Para quienes buscaron recibir reverencias y honores, esa hora será dramática. Estos serán puestos al último lugar, lo cual es un signo de fracaso en su vida, quedando entonces claro que los valores a los que se aferraron eran efímeros y vanos. Pero ser humilde es fácil de decir y difícil de vivir. Para crecer en humildad, es conveniente:
* Fijarse en las necesidades de los demás. Esto comienza con nuestros pensamientos: considerar a los demás como superiores a nosotros. Hemos de mirar por los intereses de los otros antes que a los nuestros, ambicionar su éxito antes que el nuestro. Después, traduciremos estos pensamientos en acciones, prefiriendo realmente los demás a nosotros, sirviéndoles y dándoles honor. Cuanto más vivamos así, más humildes nos hacemos. La persona verdaderamente humilde se olvida de sí porque está absorbido en el amor de Dios y el servicio a los demás.
* Disfrutar y gozar del amor y la estima que Dios nos tiene. Buscamos honores y reconocimientos humanos porque no somos conscientes de cuánto nos estima y nos ama Dios y cuánto nos honra al acogernos en su familia real. Buscamos el respeto de los hombres y los puestos de honor porque psicológicamente creemos que los necesitamos. Cuanto más consideramos quienes somos a los ojos de Dios, mejor comprenderemos que los honores del mundo son vanidad de vanidades…y a veces un peso.
* Hacer confesiones humildes. En el Sacramento de la Reconciliación participamos en la alegría de la salvación. En la confesión reconocemos que somos débil arcilla, examinamos nuestras faltas y pecados y, lo más importante, reconocemos el tesoro infinito de la misericordia divina. No hay mejor forma de combatir al orgullo que el examinar humildemente nuestra conciencia, comprobar que no somos lo que deberíamos ser y que en pensamiento, palabra, obra y omisión hemos pecado mucho y nos hemos desviado de las huellas de Cristo, pidiendo por ello a Dios perdón y ayuda.

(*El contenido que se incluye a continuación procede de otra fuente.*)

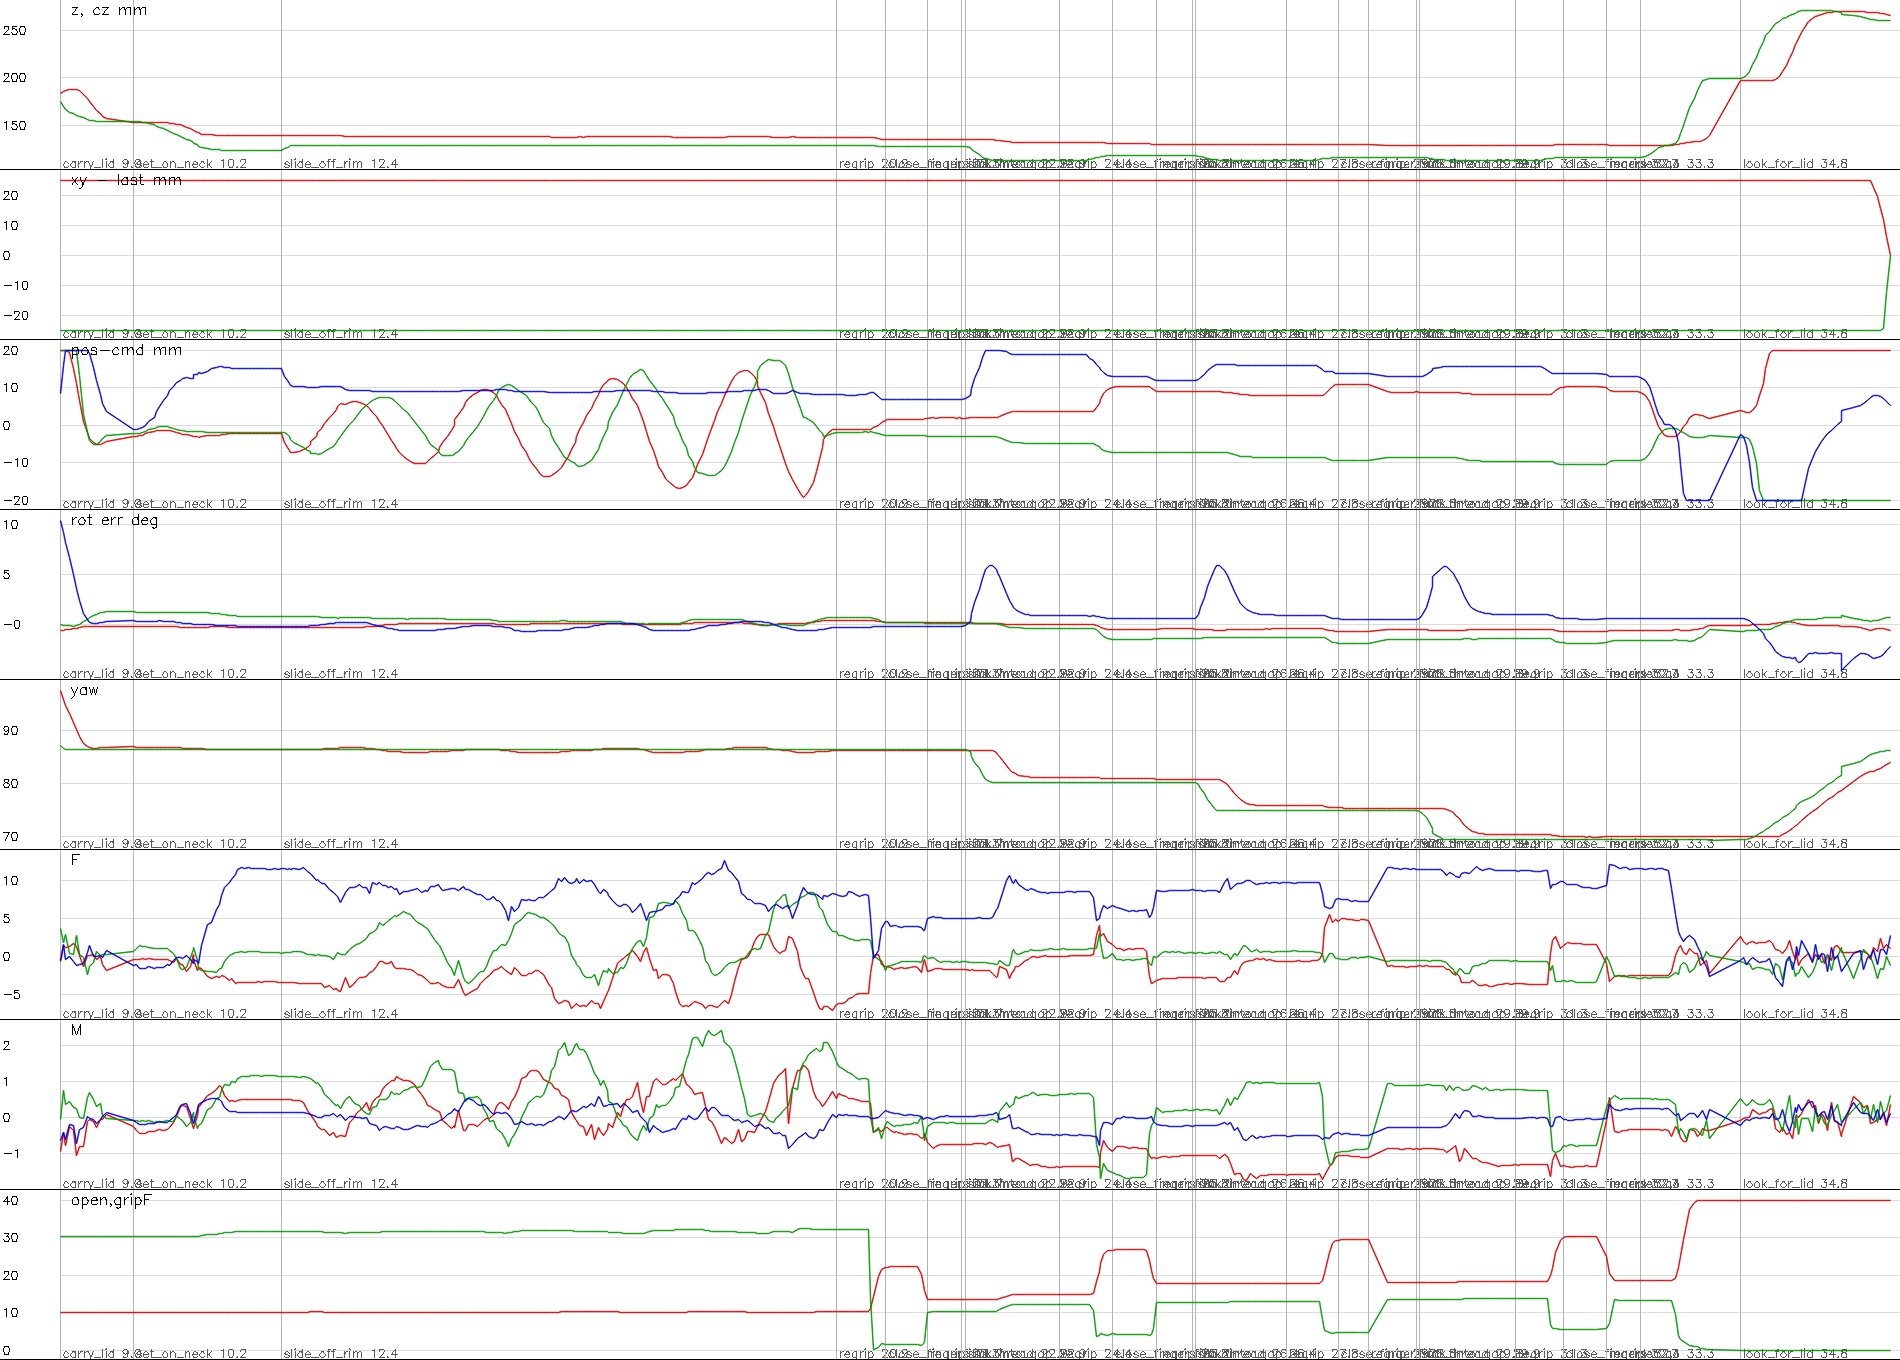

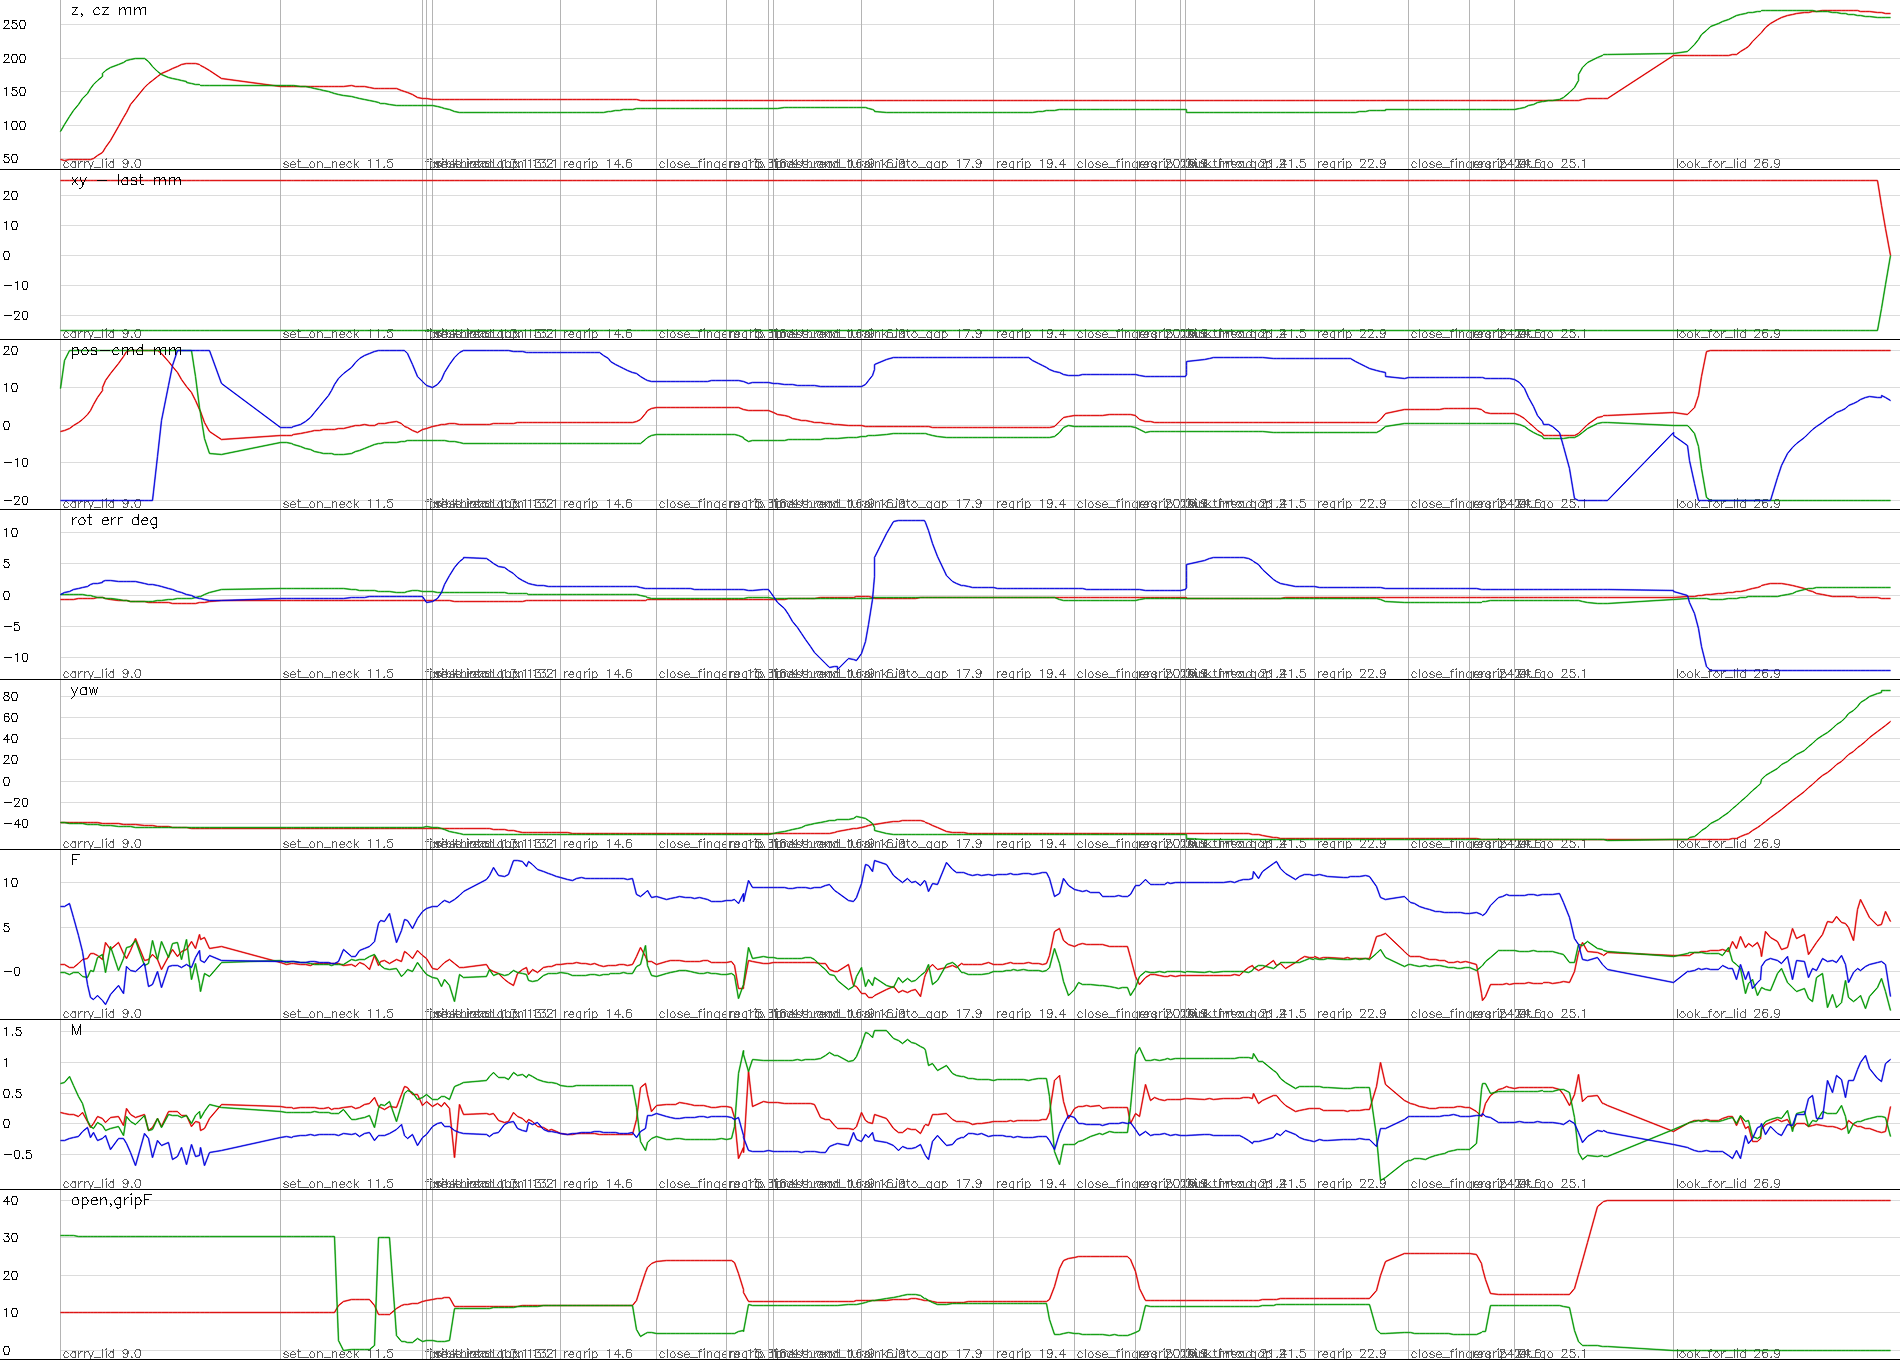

* Aceptar bien los sufrimientos y la humillación, como Cristo nos enseña. No podemos ser humanos sin experimentar sufrimiento, vergüenza, humillación y otras situaciones desagradables. Pero estas cosas nos pueden amargar o nos pueden mejorar, dependiendo de si las ofrecemos a Dios y le permitimos sacar provecho de ellas. Pueden hacernos orgullosos o rebeldes o pueden ser una oportunidad para que crezcamos en humildad. La cruz del sufrimiento y las humillaciones nos ayudarán a morir a nuestro ego.